After coming indoors and settling the daily dispute over who’s playing what game first or which movie they will watch as they go to sleep, I finally get them settled in around 10:30pm.  My heart has stopped pounding and I no longer fear imminent death.  I am a total zombie.  I can’t open my eyes all the way, but for some maddening reason they won’t close either.  I can barely move as I crawl over to pray with them and hug them good-night.  I silently add a PleaseGodMakeThemSleepICan’tTakeItAnyMore right before we all say Amen, and I slither into the bedroom.  Sleep still escapes me as I watch three consecutive reruns of Malcolm in the Middle on the Tivo, envious of their close-knit family unity, and I nod off just before my wife comes home all pumped up from her day.  Usually, all she does is throw her purse with her keys on it, from across the room onto the chair by my head, then clamor into the bathroom as I try to gather myself up & stumble to my office/bedroom in the garage.  Other days she’s feeling real good and singing the operatic solo to Oklahoma or plunking out a new song on the piano.  At last, in the solace of my garage room with its single floor mattress and window air conditioner, I can find rest for my weary soul, for a few hours before I have to get up for work again.  That is, if I’m not accosted by the 2-inch roaches that invade our house and have become immune to everything except industrial chemicals.

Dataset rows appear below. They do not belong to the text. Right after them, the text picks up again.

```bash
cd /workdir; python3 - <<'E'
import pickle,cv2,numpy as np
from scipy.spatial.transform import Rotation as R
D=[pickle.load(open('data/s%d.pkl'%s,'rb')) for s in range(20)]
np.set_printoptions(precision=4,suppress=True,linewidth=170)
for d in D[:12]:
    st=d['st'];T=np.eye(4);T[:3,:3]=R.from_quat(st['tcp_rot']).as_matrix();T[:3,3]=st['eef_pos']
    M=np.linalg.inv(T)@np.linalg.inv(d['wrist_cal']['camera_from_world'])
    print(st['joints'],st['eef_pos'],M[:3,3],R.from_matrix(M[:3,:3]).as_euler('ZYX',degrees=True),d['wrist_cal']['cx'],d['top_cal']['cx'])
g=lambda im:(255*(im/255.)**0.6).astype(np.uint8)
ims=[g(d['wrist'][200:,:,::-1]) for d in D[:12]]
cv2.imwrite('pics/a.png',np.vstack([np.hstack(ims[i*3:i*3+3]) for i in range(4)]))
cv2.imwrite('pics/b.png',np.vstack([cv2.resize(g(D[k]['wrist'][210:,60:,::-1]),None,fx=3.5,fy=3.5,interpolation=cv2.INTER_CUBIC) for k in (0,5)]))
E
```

I guess I’m not much of a mom after all.  I can’t seem to get the kids to do anything they don’t really enjoy.  It makes me feel too guilty.  I even tried bribing and it didn’t work.  I said, I’ll take you to see Ratatouille, the new Disney film, if you go to the hardware store first.  No, take us to the movie first, and then we’ll talk.  I can’t win.  I no longer work or cook or clean or anything while my wife works.  I just spend hour after hour after hour praying for a miracle and trying to figure out why I, magnum-cum-laude graduate from a 5A high school and self-made genius computer programmer, am no match for the sweetest, kindest, cutest 6 & 8-year olds you ever saw.  I guess in the end, I’m just a human.  Just a soft, gewey, stupid human.  No, wait.  I’m weaker than that.  I’m a dad.